Moreover, Beard’s opinion[6] that the wheel stop should have been painted yellow is insufficient to generate a jury question that the wheel stop created an unreasonable risk of harm under Louisiana law. In Labit, the Louisiana Fourth Circuit of Appeals disregarded an expert opinion that an unpainted wheel stop created an unreasonable risk of harm and upheld summary judgment in the defendant’s favor. Labit, 91 So.3d at 547-48. The plaintiff tripped over an unpainted wheel stop in a New Orleans casino parking lot and sued the casino, the landowner, and the subcontractor who renovated the parking lot, claiming that the unpainted wheel stop presented a hazard. Id. at 42. The trial court granted summary judgment, despite expert opinions that the wheel stop should have been painted yellow and that wheel stops should not be placed in a foreseeable pedestrian path where low lighting conditions existed. Id. at 547, 555. The Louisiana Fourth Circuit Court of Appeals nonetheless upheld summary judgment, reasoning these expert opinions did “not constitute evidence that an unpainted wheel stop is a hazardous condition.” Id. at 547.[7]

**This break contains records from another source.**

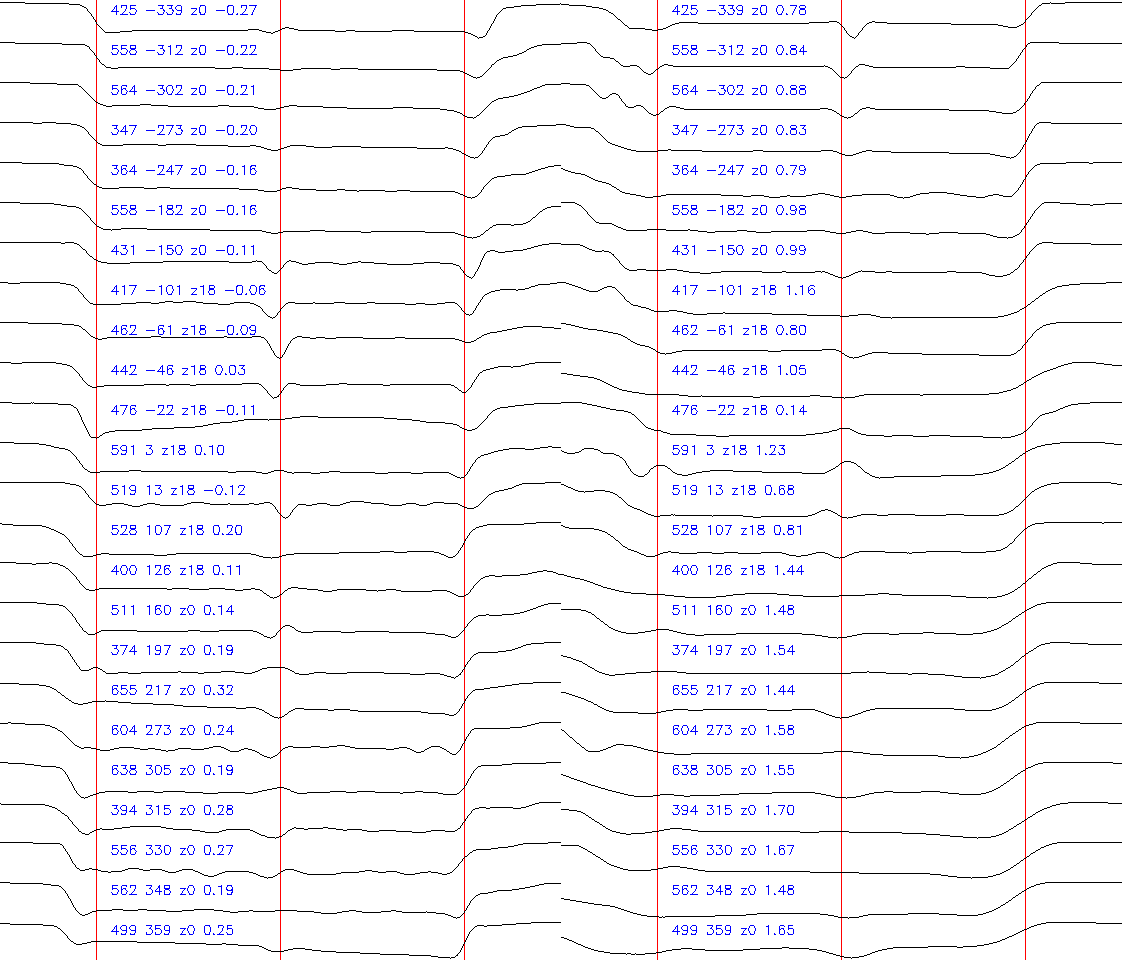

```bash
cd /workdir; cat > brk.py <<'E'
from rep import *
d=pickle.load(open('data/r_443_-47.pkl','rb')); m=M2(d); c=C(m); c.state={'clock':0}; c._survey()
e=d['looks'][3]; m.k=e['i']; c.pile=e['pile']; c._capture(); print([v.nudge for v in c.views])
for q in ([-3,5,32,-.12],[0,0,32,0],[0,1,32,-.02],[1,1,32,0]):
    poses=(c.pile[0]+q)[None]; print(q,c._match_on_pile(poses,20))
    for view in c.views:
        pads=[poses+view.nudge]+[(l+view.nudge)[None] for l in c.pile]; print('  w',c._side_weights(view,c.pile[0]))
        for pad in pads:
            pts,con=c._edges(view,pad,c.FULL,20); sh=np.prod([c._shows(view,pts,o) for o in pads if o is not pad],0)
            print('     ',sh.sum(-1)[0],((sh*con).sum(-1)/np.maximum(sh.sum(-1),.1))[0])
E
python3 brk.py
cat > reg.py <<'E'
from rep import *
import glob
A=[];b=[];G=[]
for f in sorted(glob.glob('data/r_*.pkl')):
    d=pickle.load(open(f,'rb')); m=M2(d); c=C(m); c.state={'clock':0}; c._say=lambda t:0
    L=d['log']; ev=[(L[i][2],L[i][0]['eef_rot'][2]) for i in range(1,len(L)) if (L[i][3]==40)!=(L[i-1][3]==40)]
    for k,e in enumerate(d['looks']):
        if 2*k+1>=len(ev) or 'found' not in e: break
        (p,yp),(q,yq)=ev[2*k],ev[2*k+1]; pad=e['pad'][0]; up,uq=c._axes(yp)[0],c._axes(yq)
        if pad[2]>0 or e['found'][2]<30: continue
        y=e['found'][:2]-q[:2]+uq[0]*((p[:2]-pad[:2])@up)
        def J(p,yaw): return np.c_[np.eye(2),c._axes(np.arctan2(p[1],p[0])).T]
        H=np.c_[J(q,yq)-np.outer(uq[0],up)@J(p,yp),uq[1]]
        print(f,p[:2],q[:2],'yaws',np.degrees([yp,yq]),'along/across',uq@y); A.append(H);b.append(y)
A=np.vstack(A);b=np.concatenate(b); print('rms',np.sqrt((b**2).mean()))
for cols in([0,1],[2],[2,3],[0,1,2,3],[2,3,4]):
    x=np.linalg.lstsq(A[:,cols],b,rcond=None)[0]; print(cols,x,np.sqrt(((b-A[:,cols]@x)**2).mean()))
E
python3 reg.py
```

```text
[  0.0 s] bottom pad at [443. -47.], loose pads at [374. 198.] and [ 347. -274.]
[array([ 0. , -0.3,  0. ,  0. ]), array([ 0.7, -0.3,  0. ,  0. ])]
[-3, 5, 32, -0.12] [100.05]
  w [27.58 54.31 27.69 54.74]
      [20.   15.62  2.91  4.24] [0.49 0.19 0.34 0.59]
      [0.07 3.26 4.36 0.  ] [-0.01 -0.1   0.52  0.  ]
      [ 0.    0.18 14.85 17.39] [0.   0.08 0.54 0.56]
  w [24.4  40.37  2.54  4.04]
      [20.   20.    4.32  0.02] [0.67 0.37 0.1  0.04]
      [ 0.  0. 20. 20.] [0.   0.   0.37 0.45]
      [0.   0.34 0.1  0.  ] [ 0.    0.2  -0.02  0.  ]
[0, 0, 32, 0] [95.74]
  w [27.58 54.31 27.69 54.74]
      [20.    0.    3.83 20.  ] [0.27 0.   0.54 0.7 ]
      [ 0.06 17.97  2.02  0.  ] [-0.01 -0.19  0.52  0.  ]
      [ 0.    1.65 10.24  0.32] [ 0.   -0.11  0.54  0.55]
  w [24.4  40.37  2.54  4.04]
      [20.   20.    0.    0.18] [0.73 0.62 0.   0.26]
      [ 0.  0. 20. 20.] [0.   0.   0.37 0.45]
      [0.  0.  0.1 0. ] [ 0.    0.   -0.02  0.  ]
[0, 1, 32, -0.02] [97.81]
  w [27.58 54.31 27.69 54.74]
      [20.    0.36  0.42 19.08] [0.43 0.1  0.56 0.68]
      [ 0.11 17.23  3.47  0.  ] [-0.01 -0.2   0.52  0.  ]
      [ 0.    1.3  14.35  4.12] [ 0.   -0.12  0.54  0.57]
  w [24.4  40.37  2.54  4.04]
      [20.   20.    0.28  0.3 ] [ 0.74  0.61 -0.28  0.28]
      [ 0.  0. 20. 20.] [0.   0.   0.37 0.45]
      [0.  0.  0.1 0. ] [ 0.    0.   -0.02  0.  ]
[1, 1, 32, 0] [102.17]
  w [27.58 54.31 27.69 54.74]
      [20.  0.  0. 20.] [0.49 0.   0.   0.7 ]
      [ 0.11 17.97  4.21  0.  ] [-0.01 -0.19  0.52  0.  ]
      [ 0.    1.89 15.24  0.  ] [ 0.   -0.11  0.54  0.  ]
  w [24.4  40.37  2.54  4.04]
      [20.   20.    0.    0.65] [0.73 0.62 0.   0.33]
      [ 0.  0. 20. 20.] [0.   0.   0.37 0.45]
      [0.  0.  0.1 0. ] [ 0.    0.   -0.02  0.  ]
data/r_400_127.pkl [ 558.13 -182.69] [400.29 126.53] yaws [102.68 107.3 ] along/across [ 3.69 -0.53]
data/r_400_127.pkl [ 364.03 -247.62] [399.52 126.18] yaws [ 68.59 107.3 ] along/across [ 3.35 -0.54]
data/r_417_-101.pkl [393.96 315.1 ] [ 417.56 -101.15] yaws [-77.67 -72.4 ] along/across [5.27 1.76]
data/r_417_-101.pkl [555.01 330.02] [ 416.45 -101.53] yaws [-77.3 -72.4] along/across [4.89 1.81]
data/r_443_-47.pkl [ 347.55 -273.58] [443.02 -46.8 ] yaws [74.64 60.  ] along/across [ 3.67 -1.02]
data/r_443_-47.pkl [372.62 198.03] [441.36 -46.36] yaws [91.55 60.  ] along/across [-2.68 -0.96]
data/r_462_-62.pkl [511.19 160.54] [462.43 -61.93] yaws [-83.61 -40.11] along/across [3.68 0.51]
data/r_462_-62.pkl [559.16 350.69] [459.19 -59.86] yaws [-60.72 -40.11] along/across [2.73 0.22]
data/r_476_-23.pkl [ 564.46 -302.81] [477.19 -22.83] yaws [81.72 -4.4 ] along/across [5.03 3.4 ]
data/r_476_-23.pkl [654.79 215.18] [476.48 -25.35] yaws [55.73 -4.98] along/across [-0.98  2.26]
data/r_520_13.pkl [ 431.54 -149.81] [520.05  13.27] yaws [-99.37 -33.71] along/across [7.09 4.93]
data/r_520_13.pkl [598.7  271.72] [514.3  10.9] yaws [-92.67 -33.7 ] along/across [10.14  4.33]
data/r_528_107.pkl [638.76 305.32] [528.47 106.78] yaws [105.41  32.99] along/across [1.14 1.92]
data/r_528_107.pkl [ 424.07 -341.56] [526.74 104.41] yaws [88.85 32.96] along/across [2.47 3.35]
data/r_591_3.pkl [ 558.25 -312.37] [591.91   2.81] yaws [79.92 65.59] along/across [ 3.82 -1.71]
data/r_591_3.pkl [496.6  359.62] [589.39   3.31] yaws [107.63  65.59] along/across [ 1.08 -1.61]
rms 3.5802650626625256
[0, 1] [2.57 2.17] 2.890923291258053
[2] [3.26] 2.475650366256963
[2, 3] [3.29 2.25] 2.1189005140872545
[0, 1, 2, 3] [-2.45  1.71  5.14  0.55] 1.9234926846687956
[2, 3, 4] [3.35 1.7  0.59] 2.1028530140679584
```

Louisiana law is clear: a well-maintained wheel stop does not present an unreasonable risk of harm. Applying this principle here, and emphasizing the facts that the wheel stop in question contrasted noticeably with Circle K’s parking lot, and that Standifer did not observe her pathway, the Court finds as a matter of fact and law that the wheel stop did not constitute an unreasonable risk of harm.

III. Conclusion

For the reasons stated above, Circle K’s Motion for Summary Judgment is GRANTED, and Standifer’s claims are DISMISSED WITH PREJUDICE.